I took a walk through the park while figuring out where to grab lunch and decided to check out a bookstore-slash-cafe I'd been curious about: Calo Bookshop & Cafe / Calo Gallery. I ordered the chicken curry. I noticed that a lot of the books on display seemed to blend art and politics. Just as I was thinking the themes and designs of the books were a bit quirky, I realized they were ZINEs. That made total sense. The curry was good. Only one other customer came in during my stay, and he left quickly. By the time I walked out, the rain had stopped. Time to head back.

The atmospheric low pressure is making me feel heavy. My eldest daughter was already home from kindergarten, and I ended up taking a whole one-hour nap. That was unexpected, hmm. She then left for her gymnastics class.

Last week, one of my users Adrián shared his Claude Code Skills with me, which uses Inkdrop as a persistence layer. While checking it out, I remembered a blog post by Nolan Lawson (PouchDB author) I read yesterday titled "Using AI to write better code more slowly" and tweeted about it in Japanese. I like his point of view so much. He mentioned Matt Pocok's /grill-me , which is included in Adrián’s Skills as well.
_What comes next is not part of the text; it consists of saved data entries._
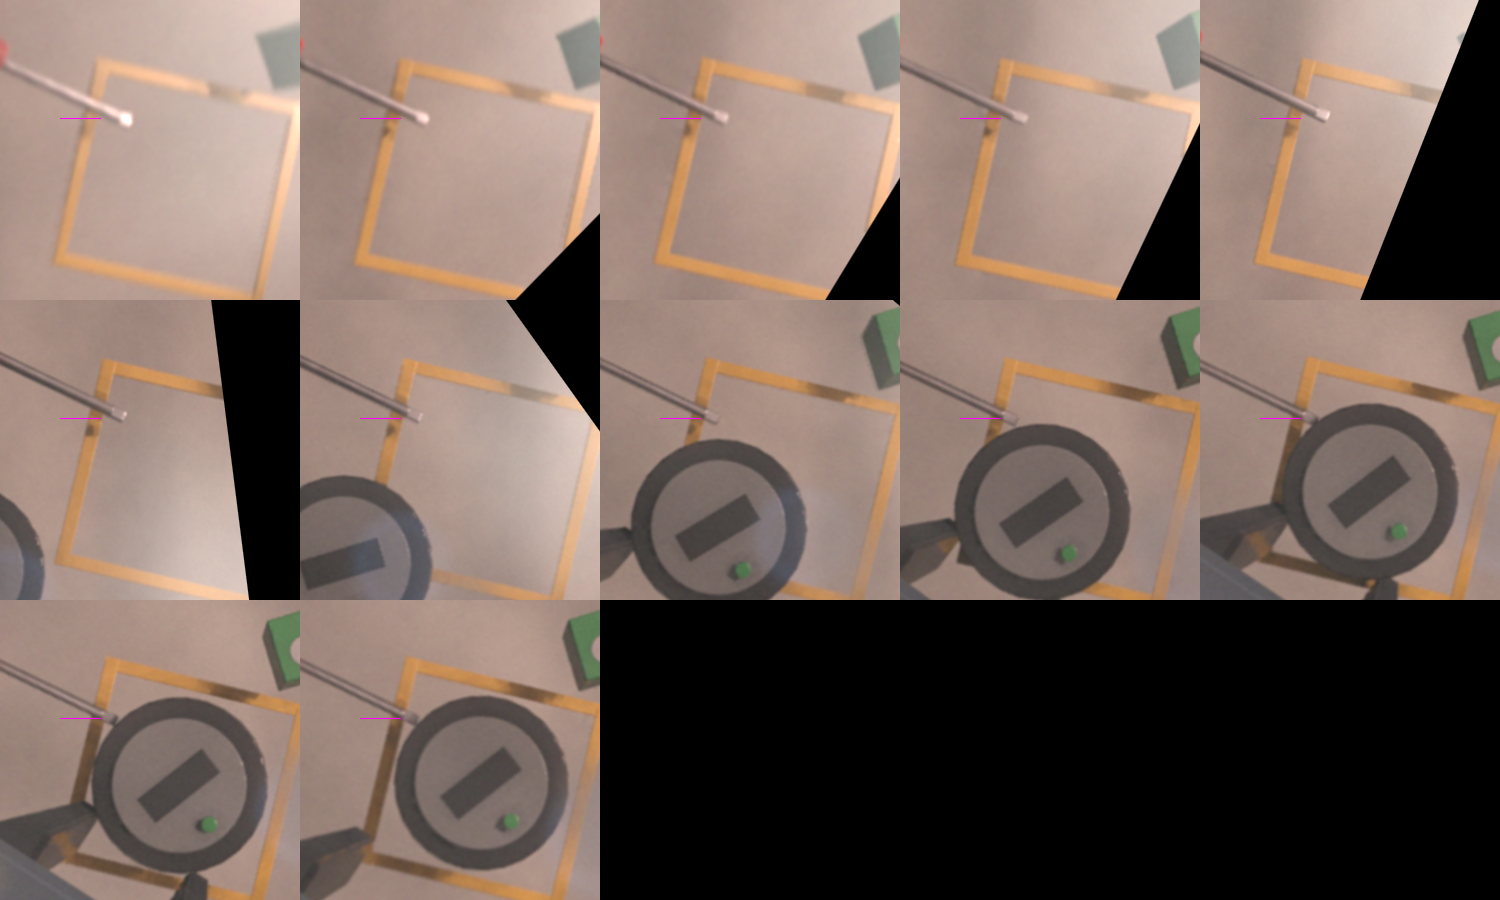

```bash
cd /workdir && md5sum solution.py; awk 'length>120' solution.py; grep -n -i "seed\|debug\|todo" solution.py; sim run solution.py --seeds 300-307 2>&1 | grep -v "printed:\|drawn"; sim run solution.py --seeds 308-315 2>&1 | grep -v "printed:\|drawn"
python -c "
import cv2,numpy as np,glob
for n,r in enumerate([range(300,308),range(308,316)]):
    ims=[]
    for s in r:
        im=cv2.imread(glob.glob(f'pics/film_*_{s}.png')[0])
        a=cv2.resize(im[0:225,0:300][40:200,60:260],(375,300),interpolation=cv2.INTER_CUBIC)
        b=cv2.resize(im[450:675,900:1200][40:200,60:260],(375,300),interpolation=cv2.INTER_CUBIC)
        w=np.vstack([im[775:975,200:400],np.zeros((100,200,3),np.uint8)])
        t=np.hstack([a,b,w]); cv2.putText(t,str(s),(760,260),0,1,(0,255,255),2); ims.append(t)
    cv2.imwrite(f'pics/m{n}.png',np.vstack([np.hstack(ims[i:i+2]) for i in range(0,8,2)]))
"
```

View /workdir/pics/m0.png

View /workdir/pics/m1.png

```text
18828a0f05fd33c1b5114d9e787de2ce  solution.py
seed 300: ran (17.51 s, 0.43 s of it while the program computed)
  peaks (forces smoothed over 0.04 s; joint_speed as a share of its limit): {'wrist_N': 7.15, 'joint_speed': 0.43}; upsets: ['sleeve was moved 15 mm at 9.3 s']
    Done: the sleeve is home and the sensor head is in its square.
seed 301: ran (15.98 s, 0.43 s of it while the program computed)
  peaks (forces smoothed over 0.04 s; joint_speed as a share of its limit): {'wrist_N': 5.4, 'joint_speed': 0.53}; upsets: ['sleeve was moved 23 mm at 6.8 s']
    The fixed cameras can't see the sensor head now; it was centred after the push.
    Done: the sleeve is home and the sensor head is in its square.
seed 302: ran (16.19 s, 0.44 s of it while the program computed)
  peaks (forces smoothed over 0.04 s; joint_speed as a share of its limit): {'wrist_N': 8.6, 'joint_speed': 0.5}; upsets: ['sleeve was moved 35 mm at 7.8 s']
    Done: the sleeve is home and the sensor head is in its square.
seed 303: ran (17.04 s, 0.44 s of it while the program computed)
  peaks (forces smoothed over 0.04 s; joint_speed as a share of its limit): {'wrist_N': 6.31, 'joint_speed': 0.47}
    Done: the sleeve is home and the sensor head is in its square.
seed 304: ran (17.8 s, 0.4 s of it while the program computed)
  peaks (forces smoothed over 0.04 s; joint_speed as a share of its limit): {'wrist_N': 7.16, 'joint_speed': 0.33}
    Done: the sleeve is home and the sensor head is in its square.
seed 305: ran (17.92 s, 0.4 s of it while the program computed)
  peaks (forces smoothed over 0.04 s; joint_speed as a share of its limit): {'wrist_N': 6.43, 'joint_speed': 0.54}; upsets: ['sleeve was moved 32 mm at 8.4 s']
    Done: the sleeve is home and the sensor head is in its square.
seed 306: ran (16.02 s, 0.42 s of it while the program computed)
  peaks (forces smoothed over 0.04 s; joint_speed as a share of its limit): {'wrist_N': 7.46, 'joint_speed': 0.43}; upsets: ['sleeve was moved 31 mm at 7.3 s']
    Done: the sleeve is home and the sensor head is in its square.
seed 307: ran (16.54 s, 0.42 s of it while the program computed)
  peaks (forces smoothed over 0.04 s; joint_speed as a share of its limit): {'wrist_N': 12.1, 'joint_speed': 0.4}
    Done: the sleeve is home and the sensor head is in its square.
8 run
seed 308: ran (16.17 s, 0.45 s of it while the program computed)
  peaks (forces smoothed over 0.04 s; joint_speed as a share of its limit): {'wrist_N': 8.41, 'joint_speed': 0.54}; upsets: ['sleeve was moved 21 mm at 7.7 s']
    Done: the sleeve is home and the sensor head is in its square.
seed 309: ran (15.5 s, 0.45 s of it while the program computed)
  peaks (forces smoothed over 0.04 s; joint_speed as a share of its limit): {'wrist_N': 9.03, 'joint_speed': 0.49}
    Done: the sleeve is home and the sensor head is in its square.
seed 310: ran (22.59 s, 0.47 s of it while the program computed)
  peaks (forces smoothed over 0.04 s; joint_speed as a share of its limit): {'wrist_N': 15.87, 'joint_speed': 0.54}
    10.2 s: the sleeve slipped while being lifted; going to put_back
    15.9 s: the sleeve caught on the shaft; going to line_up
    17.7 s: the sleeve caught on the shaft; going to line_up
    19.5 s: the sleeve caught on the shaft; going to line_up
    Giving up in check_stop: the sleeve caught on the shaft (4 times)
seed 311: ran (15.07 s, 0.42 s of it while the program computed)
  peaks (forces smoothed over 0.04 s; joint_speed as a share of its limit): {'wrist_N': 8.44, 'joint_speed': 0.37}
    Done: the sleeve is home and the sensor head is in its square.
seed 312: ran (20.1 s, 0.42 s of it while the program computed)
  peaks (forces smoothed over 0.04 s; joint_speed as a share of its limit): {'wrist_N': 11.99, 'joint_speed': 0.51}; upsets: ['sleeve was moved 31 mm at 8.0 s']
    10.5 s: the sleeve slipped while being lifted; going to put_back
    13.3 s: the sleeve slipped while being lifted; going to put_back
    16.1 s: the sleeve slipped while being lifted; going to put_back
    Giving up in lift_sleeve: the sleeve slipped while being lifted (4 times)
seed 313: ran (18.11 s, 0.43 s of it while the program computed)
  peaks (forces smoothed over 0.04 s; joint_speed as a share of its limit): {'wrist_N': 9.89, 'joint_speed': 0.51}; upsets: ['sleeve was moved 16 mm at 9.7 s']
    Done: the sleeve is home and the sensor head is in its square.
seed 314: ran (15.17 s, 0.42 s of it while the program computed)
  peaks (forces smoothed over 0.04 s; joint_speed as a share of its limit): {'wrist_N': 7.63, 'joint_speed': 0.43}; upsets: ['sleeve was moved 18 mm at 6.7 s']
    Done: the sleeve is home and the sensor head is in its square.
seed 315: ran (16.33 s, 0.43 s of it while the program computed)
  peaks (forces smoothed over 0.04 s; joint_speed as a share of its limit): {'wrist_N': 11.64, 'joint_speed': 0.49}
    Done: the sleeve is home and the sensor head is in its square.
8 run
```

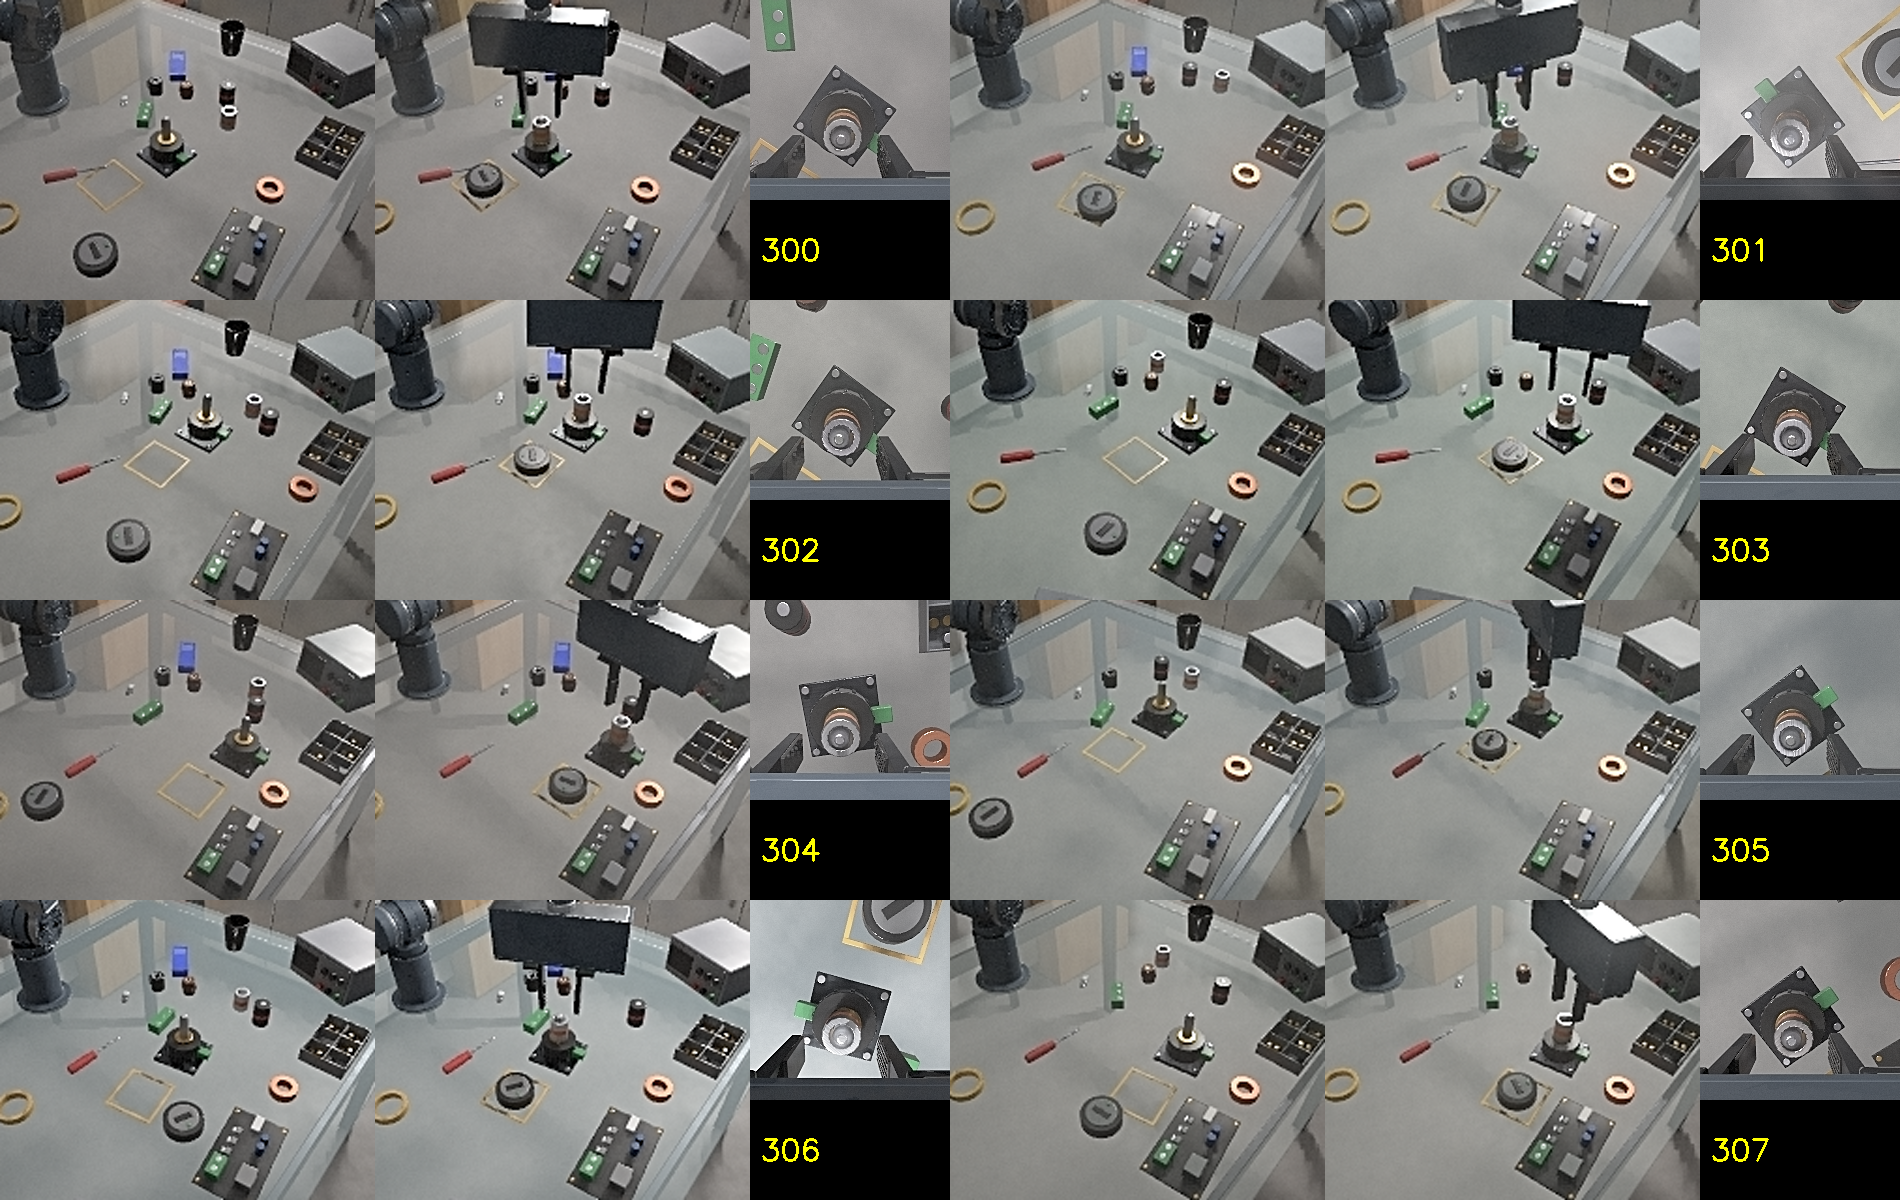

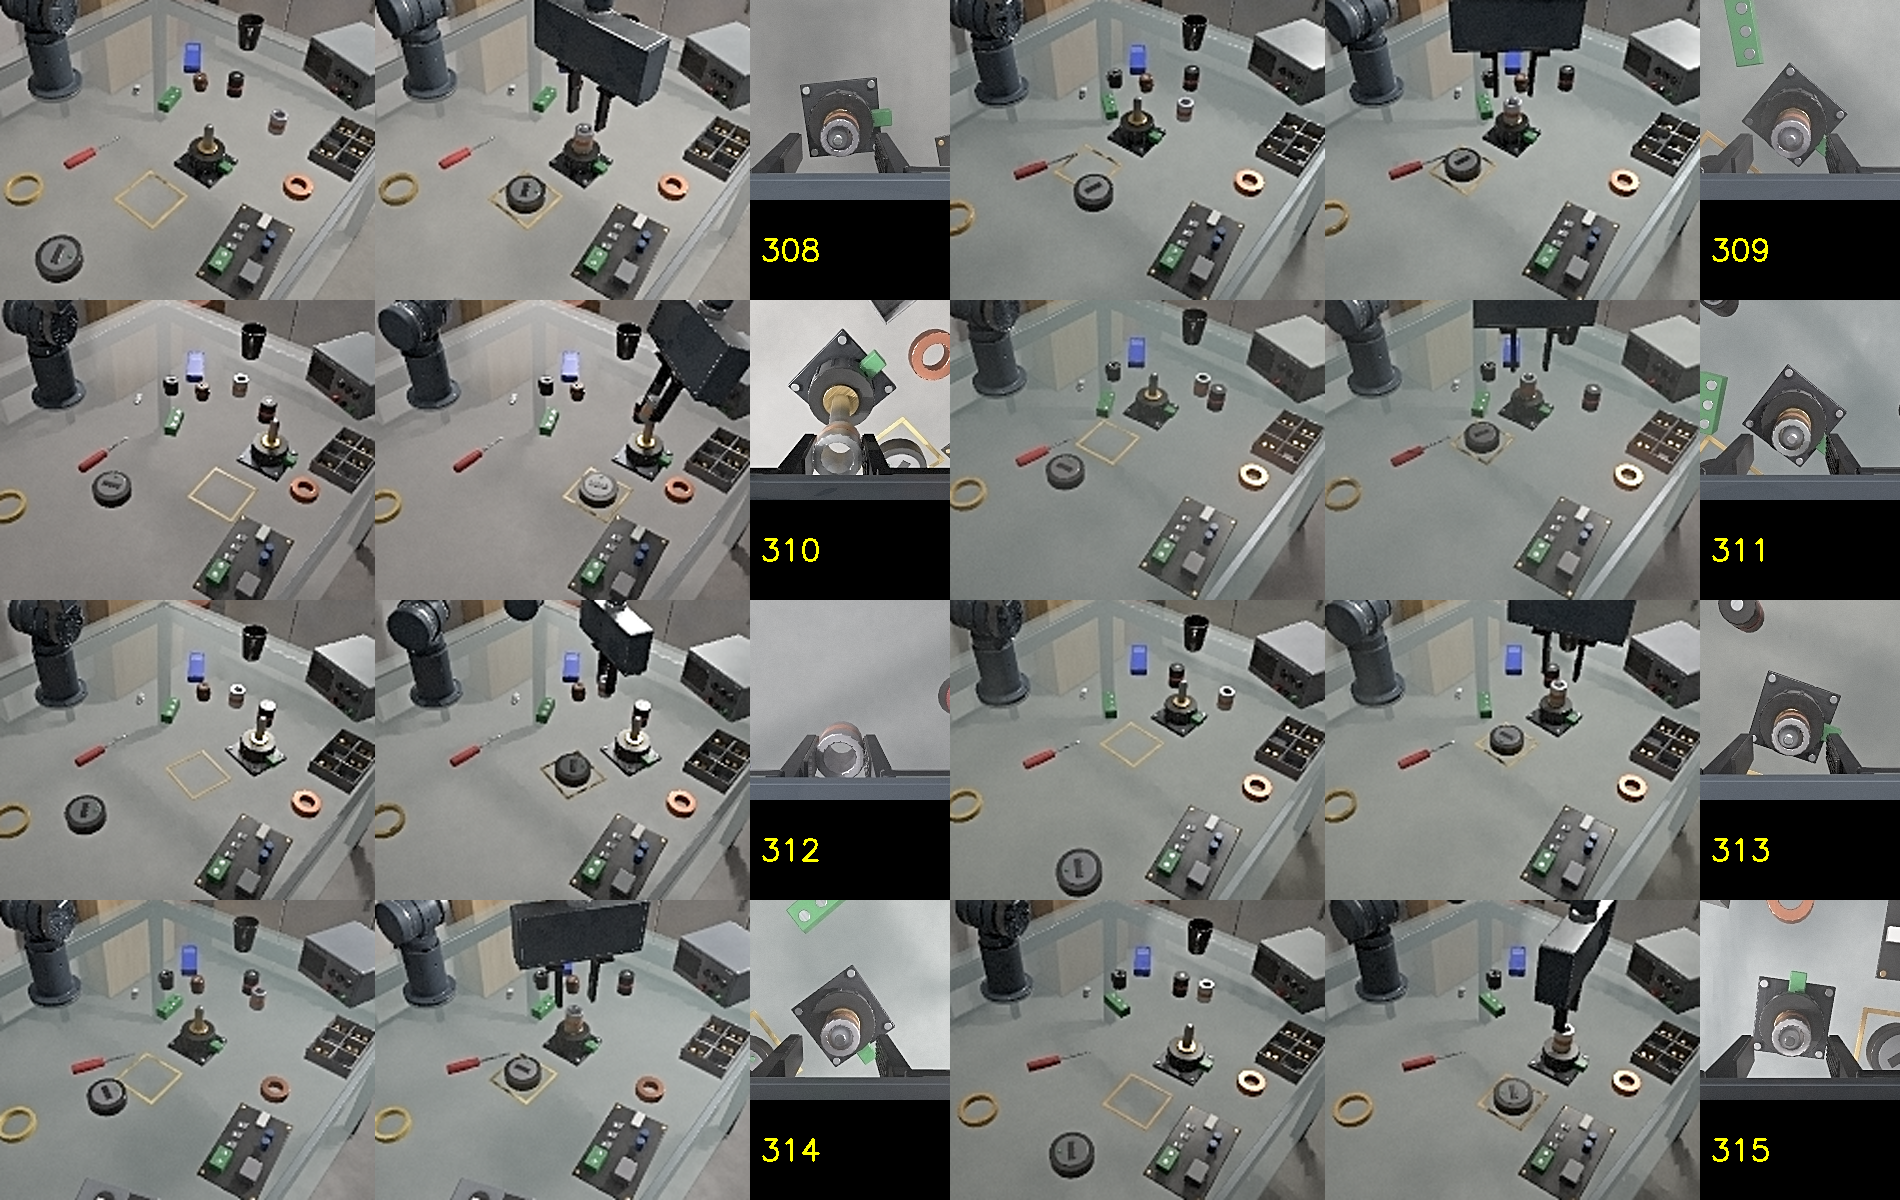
Since Nolan runs his AI agents in parallel (Claude sub-agent, Codex, and Cursor Bugbot), I wanted to try doing that myself, so I downloaded and set up Antigravity CLI, which is a replacement for Gemini CLI. Lately, I've been really liking a Neovim plugin called codediff.nvim. I suddenly remembered that I had added a small feature to it the other day, so I sent a PR. By evening, my daughter returned from gymnastics. My focus ended—time to cook dinner.

For dinner, I boiled some pasta I bought last weekend from the Italian Fair held at the Hankyu Umeda. It was thick pasta that looked sort of like dreadlocks, and it tasted great. It makes me want to visit Italy again.

I use Claude Code in English every day, and today I learned the word "idempotent" (冪等性). For example: "Make this event handler idempotent." Meaning: make it so that no matter how many times you run this event handler, the outcome remains exactly the same. 冪等 is also a difficult word in Japanese.

Lately, I've been listening to Laura day romance almost exclusively. The literary lyrics combined with the melancholic vocals and expressions make for a really chill vibe. Tonight, I’m going to read a bit more of a polar explorer Daisuke Kakuhata’s book,The 43-Year-Old Peak Theory, and head to bed. Good night.